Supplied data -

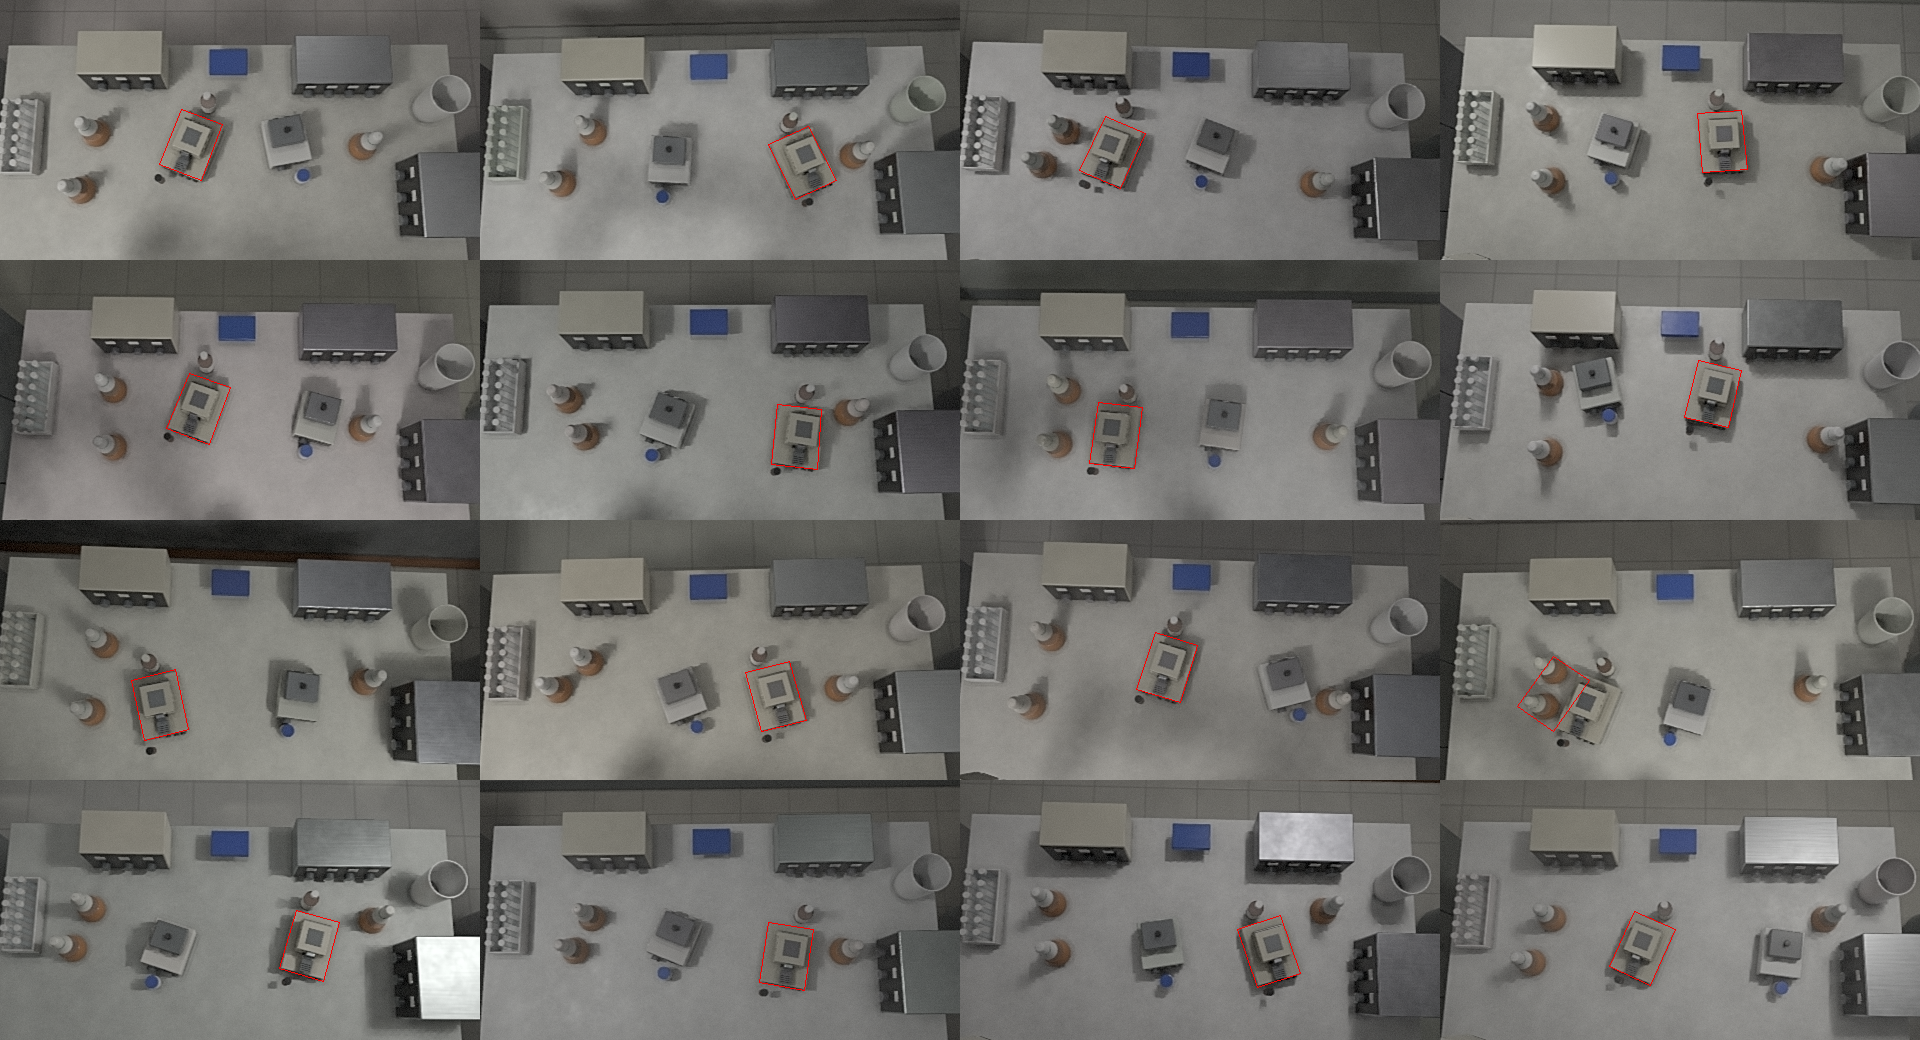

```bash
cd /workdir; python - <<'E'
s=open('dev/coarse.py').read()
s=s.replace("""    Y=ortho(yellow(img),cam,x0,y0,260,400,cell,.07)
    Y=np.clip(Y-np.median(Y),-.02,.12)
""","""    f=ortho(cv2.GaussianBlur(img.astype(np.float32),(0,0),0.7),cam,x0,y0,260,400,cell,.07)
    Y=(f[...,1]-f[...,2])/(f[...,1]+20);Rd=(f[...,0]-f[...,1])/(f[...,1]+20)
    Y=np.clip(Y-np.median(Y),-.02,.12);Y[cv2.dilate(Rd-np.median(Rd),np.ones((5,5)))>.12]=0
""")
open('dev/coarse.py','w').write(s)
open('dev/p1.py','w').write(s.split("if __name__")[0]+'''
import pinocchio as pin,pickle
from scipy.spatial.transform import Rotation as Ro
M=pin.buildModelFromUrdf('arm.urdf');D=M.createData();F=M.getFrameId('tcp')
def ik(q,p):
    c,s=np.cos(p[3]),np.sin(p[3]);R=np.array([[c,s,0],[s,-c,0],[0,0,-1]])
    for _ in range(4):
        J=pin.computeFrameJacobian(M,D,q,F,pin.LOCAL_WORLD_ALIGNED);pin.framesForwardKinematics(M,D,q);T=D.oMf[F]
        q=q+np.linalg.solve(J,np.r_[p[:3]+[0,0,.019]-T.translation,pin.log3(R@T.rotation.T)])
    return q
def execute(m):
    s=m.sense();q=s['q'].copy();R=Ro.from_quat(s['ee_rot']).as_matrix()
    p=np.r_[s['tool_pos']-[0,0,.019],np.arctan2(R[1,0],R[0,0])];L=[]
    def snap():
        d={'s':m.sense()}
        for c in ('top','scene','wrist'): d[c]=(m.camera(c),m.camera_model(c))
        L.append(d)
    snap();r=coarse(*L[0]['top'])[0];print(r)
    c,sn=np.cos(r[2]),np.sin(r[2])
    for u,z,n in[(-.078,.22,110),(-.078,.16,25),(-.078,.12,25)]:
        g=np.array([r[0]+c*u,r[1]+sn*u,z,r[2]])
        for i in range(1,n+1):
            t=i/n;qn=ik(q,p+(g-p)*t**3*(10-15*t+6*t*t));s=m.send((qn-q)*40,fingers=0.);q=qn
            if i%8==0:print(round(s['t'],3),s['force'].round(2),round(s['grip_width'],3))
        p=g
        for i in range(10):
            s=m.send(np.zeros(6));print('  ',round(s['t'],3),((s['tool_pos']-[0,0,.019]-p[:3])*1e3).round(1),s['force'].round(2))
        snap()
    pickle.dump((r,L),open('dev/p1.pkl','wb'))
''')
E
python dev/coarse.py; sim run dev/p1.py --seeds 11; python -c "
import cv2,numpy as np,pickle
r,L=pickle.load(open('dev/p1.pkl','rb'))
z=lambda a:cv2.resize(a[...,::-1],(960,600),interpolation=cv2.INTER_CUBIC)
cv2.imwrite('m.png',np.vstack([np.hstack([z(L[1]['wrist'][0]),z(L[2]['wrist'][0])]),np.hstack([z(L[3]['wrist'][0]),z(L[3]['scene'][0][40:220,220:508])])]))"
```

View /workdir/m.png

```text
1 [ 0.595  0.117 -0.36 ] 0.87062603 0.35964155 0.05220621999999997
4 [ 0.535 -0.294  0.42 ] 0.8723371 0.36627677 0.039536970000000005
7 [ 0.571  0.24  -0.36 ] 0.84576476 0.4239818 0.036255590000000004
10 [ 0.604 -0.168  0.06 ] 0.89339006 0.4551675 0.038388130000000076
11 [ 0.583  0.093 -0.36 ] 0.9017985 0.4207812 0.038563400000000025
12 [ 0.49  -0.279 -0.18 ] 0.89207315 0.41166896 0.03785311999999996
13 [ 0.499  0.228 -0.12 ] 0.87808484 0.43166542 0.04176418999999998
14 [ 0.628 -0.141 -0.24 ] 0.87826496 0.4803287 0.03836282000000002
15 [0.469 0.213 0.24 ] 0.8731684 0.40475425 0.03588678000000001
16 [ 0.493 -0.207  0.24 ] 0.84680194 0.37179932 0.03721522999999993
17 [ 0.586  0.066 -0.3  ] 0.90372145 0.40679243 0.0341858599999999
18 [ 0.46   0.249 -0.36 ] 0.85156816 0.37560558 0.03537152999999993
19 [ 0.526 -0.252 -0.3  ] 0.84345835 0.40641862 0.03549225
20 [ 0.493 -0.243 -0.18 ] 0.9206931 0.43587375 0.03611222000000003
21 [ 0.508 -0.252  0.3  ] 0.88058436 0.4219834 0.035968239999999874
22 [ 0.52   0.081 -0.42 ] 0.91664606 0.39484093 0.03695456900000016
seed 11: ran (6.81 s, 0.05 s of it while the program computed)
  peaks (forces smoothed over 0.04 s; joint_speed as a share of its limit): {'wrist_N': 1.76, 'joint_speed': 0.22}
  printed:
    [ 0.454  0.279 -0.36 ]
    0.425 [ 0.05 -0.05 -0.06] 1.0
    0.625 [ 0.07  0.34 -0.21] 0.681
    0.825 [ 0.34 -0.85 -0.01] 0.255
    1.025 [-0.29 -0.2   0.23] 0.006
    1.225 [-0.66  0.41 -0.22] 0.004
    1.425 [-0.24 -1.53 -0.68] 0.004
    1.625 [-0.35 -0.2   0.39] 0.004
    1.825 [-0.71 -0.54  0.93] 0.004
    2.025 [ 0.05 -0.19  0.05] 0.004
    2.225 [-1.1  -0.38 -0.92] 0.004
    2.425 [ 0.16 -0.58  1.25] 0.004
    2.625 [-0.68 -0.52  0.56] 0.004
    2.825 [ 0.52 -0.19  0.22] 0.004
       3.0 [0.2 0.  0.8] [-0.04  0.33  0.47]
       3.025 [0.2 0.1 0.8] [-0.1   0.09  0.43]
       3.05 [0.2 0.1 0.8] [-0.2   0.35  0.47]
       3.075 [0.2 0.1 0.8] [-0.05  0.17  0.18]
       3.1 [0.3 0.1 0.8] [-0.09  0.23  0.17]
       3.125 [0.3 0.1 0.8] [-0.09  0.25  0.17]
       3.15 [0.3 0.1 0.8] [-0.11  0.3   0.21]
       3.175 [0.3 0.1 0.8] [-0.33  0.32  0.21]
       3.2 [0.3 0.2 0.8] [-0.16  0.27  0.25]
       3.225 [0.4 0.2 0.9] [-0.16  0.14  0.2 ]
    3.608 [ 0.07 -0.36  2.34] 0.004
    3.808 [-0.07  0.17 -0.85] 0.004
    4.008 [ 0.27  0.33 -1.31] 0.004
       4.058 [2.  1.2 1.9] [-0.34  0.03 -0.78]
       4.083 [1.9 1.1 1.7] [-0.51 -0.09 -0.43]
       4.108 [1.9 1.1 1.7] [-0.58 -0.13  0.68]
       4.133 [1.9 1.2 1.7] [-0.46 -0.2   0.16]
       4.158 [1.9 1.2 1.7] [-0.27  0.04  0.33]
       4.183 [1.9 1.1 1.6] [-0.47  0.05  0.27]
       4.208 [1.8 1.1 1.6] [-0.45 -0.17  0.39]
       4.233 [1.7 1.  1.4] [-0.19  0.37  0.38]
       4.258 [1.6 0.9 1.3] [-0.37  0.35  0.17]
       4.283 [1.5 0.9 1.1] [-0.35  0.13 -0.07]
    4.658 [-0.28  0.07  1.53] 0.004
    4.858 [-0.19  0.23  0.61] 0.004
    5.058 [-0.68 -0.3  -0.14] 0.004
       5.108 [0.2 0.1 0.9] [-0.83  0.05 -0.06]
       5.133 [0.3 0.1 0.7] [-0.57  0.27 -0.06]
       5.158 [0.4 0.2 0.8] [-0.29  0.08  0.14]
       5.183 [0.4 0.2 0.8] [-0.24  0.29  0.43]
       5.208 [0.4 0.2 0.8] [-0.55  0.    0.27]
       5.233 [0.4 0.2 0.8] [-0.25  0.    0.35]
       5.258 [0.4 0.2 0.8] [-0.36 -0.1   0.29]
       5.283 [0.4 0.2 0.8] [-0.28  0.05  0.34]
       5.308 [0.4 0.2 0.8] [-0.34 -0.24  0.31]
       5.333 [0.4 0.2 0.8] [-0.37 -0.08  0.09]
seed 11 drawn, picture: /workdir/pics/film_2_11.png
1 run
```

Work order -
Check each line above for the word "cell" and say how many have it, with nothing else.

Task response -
2